Medical Device Alarms from a Systems Integration Perspective
The last of the three photos above defines to me the essence of effectively managing medical device alarms is through the application of systems engineering and systems integration disciplines. First, complete and unfettered integration of data, from medical devices through ancillary information systems (lab, PACS, EMR, etc.) are required. Next, laying out the use cases and scenarios related to the types of problems and conditions a patient can experience needs to be done in a holistic way that ignores vendor and device boundaries. This may involve integrating data, user interfaces, and creating methods that “feed” on the data available from multiple sources and assimilate it to produce integrated outputs. The display mechanisms are important but are secondary at this point: dashboards that allow singular access to information (much akin to avionics design) may be appropriate here. However, more important is the overall integration of information to provide predictive modeling, retrospective trending, and for evaluating scenarios on the fly. This takes a longitudinal look at the patient state in terms of everything about the patient. As Dr. Blum identified, there may be 40 parameters (give or take) that form the basic state of the patient.
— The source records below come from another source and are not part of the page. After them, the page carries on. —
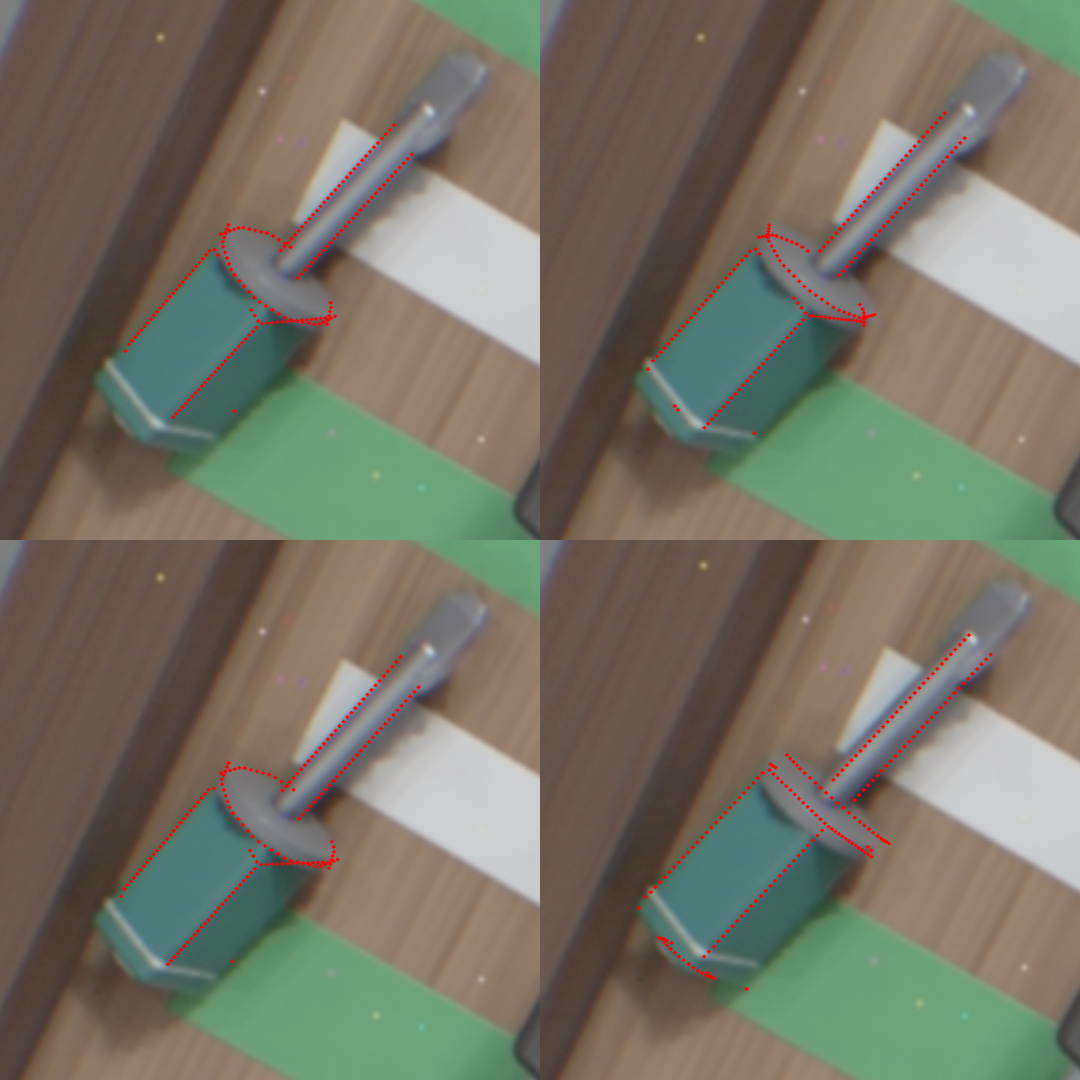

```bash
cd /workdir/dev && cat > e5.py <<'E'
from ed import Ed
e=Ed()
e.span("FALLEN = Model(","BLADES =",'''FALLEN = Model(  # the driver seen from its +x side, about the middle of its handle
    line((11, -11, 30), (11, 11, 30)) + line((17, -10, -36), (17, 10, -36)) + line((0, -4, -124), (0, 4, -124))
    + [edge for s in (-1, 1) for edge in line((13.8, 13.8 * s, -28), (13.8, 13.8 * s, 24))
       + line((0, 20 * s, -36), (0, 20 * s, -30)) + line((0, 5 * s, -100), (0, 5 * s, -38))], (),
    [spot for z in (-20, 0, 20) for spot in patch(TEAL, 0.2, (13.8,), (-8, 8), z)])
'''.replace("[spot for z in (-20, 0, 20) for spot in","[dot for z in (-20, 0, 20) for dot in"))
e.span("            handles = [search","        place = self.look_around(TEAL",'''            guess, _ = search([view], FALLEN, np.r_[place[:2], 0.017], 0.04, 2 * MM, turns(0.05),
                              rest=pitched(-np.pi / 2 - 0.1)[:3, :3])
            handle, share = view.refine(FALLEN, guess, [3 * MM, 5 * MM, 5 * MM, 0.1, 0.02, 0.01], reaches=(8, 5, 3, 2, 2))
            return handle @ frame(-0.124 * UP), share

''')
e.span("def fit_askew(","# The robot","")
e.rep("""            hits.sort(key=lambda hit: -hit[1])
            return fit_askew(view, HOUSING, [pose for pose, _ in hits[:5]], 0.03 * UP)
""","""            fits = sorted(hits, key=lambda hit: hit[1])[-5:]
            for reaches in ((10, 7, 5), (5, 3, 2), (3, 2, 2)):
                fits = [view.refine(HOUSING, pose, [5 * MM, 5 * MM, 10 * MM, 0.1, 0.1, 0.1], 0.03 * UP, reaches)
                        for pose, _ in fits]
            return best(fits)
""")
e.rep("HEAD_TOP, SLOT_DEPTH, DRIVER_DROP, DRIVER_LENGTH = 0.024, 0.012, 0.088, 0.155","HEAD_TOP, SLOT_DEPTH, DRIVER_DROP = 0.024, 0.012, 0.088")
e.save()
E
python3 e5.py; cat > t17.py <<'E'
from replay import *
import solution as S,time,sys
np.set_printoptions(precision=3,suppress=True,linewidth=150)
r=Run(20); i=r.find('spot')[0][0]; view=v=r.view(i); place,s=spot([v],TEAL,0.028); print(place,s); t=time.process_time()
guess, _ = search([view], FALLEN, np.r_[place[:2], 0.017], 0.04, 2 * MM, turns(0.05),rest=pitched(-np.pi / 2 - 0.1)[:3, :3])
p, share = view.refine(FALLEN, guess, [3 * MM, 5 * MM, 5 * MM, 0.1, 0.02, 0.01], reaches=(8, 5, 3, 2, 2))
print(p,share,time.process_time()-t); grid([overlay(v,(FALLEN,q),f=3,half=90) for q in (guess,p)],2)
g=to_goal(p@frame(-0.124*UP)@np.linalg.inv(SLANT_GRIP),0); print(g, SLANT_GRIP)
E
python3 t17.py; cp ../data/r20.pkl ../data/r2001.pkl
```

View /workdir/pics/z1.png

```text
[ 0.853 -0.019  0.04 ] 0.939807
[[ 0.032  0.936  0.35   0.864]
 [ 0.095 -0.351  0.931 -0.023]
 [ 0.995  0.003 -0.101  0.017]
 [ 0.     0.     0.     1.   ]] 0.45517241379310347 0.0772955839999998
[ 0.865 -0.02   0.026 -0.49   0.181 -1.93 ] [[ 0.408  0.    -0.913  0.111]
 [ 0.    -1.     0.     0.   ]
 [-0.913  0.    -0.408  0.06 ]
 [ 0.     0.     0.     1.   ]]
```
Medical Device Alarms as a State Space Problem
When I began my career it was in the aerospace field and I focused on state space modeling of complex systems. This state space modeling often involved various forms of filtering, including Kalman and Batch Least Squares filters. The systems integration aspect of this modeling involved evaluating the trend or future state with respect to the current state based upon a system model representation of the entity being modeled. From this model, a projection could be made into the future. As was stated by Dr. Blike and others during the conference, medicine is one field where uncertainty plays a large part, it is perhaps naive to think that one could model the human being in ways that many in the aerospace industry do. However, 20+ years ago when I began my studies at the University of Pennsylvania and began my research into prediction and modeling at the University of Pennsylvania Medical Center, that is precisely what I was doing on a smaller scale with a specific class of patients. The subject of my dissertation was predicting the post-operative respiratory behavior of coronary artery bypass grafting patients, a unique class of patient in surgical intensive care units. Many of the concepts brought up during the Medical Device Alarms Summit resonated with me from the early days of my dissertation. One in particular was the idea of taking multi-source, multi-variate data and massaging into an assessment of outcome. As I did when I conducted my research, multi-source data from laboratory, patient record (history, demographics, etc.) were incorporated into the overall assessment of outcome. I know that as I followed patients from surgery through endotracheal extubation afterwards that I found many interesting relationships once all the data were laid out before me: relationships between re-warming time and patient’s anesthetic dosing; relationships time to begin breathing and time to extubate. The approach took into account the fact that there were uncertainties in the modeling. The objective was to establish a gross, coarse model of behavior by looking at the patient as a “black box.” Higher fidelity warranted more accurate modeling. However, approaching the patient as a system and taking into account all information is one approach I believe is the key to effective medical device alarms management.